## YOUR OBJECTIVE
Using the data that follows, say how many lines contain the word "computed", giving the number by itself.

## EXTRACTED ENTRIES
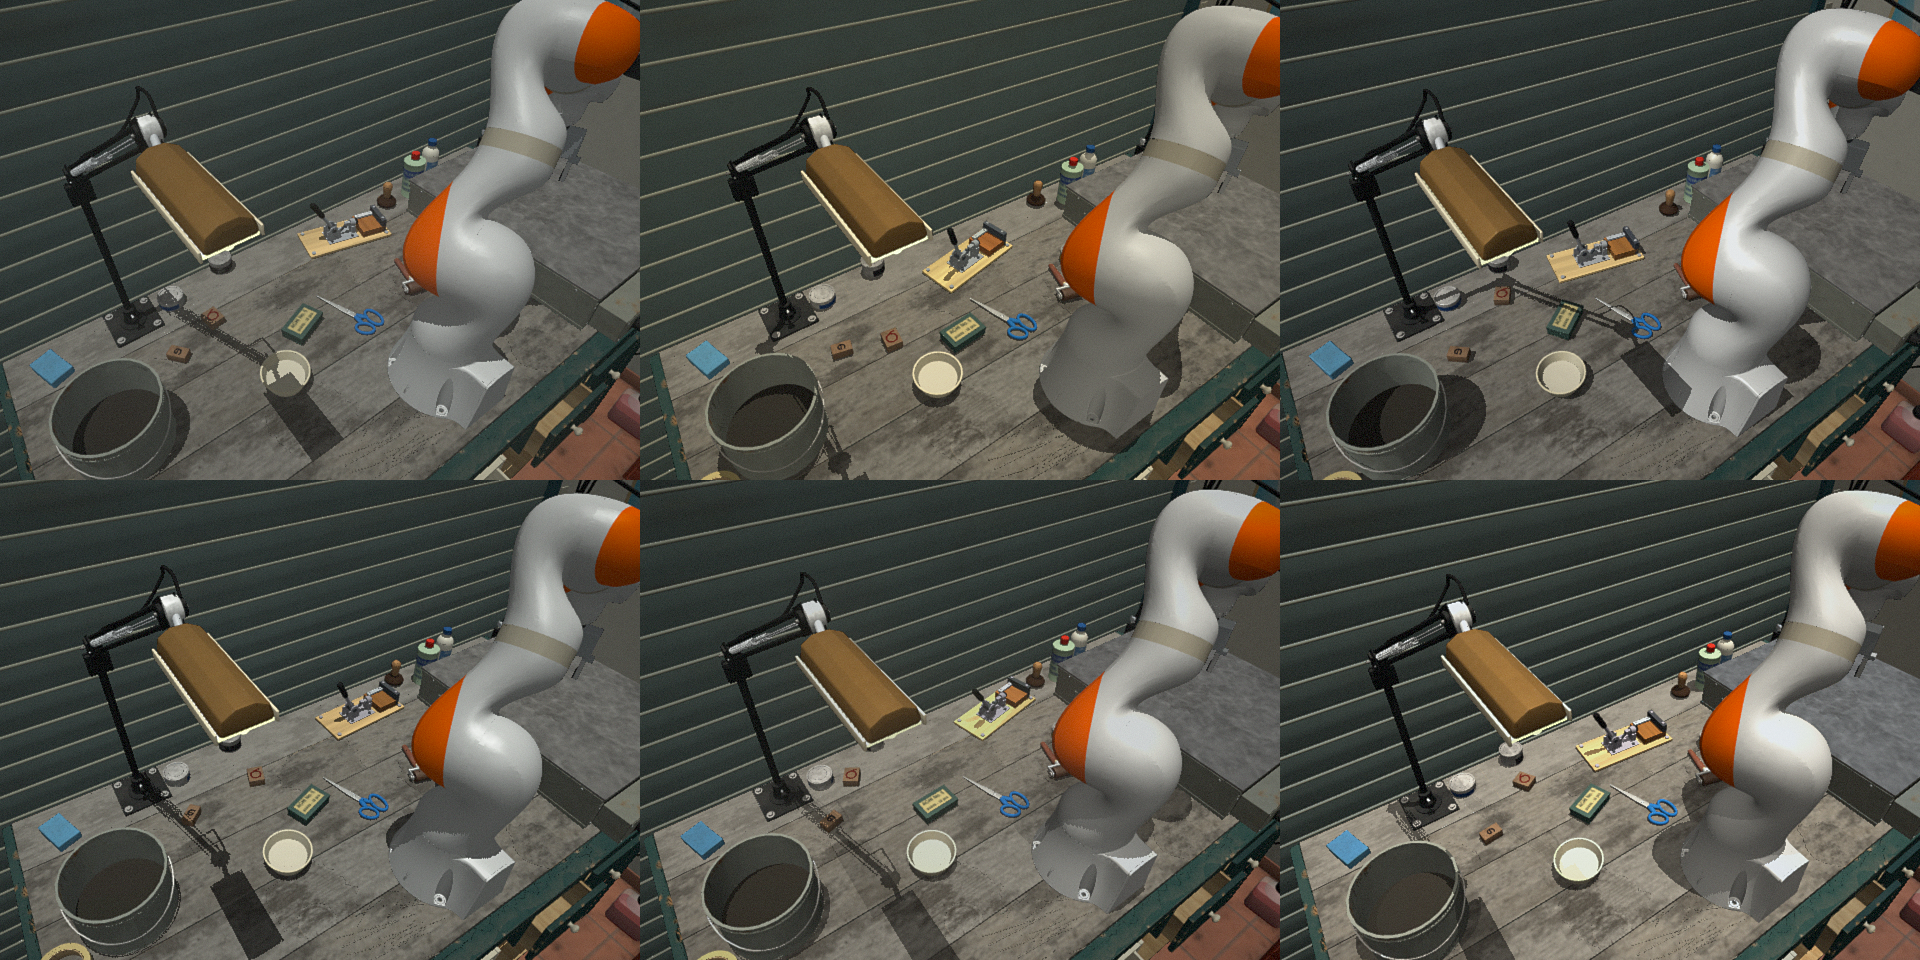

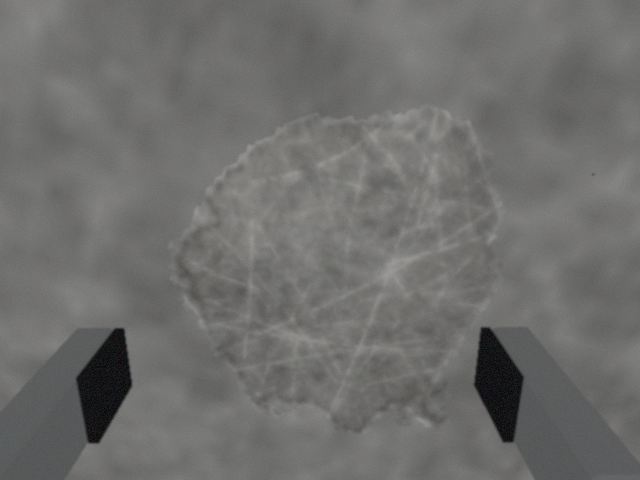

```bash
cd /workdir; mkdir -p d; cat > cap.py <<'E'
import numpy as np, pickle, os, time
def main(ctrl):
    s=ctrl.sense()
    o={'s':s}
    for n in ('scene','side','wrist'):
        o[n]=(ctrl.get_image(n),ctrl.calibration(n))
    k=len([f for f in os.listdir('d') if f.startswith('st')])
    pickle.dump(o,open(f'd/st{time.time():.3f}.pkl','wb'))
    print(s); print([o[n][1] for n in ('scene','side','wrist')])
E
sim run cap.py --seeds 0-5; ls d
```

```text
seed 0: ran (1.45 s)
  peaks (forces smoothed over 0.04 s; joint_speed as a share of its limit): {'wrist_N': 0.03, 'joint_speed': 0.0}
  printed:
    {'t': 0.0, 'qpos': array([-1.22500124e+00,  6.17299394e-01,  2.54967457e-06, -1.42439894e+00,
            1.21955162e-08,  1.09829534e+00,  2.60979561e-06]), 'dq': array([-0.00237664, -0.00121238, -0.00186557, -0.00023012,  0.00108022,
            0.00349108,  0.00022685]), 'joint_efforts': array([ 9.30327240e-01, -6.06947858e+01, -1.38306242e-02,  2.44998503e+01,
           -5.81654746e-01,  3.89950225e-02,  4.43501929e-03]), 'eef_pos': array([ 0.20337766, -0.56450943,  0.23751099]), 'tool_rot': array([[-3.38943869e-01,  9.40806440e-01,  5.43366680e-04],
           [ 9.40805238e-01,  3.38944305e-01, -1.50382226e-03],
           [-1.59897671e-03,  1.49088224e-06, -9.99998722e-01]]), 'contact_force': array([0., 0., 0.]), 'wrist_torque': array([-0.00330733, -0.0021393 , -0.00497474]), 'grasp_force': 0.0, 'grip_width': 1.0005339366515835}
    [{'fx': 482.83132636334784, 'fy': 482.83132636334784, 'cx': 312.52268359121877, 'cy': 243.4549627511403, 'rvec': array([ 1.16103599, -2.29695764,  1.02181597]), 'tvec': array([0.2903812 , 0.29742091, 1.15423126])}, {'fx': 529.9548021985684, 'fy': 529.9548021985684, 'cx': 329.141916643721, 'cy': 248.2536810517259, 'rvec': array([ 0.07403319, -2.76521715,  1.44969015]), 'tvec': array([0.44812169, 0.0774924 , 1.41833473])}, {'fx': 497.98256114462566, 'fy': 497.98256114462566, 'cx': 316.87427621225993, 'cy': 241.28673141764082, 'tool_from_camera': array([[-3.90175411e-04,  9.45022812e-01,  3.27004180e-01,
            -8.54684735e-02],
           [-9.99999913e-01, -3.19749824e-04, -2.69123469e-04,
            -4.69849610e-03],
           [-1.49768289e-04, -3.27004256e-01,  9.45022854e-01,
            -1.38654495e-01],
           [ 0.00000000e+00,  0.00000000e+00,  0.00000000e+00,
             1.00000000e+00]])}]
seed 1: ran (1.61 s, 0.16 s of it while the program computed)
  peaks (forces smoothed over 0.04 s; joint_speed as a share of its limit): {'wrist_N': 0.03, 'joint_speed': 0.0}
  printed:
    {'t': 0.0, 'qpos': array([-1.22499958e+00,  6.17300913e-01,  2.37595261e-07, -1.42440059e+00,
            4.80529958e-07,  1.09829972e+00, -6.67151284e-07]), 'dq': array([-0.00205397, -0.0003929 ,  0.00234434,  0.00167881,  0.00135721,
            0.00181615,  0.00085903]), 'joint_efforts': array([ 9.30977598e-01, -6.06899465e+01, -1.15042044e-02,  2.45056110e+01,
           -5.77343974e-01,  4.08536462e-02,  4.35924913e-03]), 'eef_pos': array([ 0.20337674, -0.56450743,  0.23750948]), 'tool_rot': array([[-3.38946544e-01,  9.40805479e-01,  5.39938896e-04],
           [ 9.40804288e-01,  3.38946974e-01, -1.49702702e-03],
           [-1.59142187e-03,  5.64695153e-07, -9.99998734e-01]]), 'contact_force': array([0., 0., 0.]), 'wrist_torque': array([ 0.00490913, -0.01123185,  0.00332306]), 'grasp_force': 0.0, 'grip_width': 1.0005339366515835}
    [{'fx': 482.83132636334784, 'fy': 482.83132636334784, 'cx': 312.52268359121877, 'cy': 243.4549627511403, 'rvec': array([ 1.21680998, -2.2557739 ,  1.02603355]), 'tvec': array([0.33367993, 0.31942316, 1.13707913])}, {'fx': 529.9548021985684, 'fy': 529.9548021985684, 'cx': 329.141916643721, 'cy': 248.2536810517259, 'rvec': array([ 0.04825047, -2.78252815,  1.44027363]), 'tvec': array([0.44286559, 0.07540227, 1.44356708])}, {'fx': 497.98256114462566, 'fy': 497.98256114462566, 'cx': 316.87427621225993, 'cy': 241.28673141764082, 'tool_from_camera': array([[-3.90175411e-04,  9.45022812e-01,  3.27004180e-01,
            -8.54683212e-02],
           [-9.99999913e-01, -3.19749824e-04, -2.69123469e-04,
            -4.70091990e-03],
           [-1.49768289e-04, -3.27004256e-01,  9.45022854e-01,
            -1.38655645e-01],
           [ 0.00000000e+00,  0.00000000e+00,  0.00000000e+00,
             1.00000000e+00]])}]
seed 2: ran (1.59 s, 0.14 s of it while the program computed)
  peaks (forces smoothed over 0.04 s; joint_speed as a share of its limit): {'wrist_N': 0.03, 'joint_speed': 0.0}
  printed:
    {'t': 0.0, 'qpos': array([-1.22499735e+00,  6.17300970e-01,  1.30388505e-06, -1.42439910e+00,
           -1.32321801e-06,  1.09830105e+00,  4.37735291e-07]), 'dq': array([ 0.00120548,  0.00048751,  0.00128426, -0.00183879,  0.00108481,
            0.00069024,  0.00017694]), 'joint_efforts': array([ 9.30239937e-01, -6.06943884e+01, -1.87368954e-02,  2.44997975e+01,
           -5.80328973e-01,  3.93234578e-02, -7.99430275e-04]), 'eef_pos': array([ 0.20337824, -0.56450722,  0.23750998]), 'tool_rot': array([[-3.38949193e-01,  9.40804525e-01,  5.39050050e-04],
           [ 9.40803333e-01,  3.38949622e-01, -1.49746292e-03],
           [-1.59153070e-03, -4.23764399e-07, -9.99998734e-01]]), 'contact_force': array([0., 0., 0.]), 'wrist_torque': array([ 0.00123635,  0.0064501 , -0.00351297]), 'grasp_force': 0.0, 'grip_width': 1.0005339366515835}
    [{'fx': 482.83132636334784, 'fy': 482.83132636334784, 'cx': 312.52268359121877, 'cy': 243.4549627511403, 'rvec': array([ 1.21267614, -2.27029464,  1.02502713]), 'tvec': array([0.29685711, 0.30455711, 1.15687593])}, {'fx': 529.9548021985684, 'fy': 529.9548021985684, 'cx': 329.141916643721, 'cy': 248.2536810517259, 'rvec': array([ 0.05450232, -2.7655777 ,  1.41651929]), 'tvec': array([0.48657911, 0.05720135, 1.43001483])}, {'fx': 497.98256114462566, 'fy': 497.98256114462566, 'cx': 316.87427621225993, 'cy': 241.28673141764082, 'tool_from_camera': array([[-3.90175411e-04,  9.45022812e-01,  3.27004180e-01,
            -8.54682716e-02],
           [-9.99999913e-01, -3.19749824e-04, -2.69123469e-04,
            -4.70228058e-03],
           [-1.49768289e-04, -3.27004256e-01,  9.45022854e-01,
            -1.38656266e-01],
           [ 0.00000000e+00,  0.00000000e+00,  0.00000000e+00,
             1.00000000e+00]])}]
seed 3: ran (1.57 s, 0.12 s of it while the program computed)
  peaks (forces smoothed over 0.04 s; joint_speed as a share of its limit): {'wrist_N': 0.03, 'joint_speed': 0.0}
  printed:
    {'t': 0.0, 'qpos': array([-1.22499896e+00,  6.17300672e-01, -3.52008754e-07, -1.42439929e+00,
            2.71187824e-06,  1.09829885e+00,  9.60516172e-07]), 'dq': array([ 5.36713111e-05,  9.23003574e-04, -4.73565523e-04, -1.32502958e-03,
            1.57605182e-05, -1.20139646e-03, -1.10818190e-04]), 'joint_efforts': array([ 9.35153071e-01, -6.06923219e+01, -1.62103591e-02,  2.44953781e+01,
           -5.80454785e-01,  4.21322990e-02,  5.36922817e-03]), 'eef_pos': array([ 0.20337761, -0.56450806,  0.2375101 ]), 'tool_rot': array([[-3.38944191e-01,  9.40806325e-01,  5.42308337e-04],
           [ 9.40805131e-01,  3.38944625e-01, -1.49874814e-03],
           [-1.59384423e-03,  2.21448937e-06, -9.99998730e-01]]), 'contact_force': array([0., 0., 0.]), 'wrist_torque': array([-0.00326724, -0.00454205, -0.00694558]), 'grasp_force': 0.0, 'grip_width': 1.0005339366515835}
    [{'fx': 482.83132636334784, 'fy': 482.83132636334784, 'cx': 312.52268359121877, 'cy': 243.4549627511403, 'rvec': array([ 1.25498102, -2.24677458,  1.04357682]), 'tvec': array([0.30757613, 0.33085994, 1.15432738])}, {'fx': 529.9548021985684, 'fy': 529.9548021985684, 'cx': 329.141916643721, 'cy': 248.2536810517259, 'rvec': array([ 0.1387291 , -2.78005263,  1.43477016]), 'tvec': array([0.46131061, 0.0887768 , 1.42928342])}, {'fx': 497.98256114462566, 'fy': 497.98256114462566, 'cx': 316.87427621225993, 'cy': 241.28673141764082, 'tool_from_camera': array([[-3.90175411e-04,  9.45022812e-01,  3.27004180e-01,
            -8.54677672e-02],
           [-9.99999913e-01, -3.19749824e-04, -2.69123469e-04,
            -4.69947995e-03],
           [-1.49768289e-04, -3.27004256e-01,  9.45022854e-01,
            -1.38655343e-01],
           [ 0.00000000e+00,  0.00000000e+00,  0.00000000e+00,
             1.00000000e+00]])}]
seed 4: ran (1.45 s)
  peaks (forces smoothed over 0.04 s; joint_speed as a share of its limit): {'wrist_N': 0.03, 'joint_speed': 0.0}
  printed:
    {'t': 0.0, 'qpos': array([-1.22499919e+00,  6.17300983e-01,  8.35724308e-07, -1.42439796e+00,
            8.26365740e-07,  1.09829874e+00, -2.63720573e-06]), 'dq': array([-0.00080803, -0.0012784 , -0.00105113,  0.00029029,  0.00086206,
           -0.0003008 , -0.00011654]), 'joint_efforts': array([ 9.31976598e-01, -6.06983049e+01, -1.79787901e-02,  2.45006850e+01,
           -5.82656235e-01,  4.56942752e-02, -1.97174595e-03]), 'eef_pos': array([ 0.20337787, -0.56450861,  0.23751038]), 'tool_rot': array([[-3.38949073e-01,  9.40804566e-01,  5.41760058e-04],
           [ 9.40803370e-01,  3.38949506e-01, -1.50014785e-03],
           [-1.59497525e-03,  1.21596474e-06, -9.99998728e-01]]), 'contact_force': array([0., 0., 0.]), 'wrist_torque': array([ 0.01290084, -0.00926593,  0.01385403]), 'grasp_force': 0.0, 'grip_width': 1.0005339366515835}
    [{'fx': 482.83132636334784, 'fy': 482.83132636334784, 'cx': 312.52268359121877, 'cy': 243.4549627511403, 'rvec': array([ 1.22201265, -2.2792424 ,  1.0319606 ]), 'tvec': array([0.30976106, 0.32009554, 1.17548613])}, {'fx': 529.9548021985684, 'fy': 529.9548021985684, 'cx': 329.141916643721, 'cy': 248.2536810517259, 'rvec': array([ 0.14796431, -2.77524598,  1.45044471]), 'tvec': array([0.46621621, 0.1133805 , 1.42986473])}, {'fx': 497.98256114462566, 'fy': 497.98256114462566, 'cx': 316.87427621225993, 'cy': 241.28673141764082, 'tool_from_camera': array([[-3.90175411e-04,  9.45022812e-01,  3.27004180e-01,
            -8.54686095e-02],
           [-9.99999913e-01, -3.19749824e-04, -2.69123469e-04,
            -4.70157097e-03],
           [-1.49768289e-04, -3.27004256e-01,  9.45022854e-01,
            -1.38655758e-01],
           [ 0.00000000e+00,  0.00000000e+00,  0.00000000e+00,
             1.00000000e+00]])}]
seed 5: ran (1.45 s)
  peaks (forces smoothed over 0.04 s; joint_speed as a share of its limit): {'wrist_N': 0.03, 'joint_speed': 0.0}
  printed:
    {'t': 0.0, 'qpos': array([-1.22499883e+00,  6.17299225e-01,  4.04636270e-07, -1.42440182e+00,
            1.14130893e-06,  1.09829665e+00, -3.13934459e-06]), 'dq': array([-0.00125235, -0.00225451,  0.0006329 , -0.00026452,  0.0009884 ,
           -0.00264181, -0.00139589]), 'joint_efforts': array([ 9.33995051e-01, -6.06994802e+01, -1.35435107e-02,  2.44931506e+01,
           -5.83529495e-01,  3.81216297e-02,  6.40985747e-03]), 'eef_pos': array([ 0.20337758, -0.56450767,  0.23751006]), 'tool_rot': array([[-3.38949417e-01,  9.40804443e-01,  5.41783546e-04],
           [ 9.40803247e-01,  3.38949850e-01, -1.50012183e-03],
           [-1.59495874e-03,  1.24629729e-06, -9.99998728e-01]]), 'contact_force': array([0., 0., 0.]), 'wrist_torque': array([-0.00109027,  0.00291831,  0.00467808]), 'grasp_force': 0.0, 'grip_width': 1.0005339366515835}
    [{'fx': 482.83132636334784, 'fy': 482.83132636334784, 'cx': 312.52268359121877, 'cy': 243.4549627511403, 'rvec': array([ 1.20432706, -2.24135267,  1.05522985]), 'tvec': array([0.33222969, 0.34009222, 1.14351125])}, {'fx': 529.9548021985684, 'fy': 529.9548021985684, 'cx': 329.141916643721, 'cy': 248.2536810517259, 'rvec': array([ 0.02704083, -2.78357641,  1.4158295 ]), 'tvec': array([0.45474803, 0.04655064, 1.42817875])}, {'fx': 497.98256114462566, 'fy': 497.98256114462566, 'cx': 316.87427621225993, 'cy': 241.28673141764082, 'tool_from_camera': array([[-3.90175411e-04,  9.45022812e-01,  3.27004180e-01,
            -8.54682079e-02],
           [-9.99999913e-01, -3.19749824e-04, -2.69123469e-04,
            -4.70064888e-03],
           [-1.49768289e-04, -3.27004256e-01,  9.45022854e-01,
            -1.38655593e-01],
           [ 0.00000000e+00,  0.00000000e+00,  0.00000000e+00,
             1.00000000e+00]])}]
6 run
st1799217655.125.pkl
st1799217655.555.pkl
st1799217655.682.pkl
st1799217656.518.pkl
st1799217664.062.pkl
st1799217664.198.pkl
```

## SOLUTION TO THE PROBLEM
3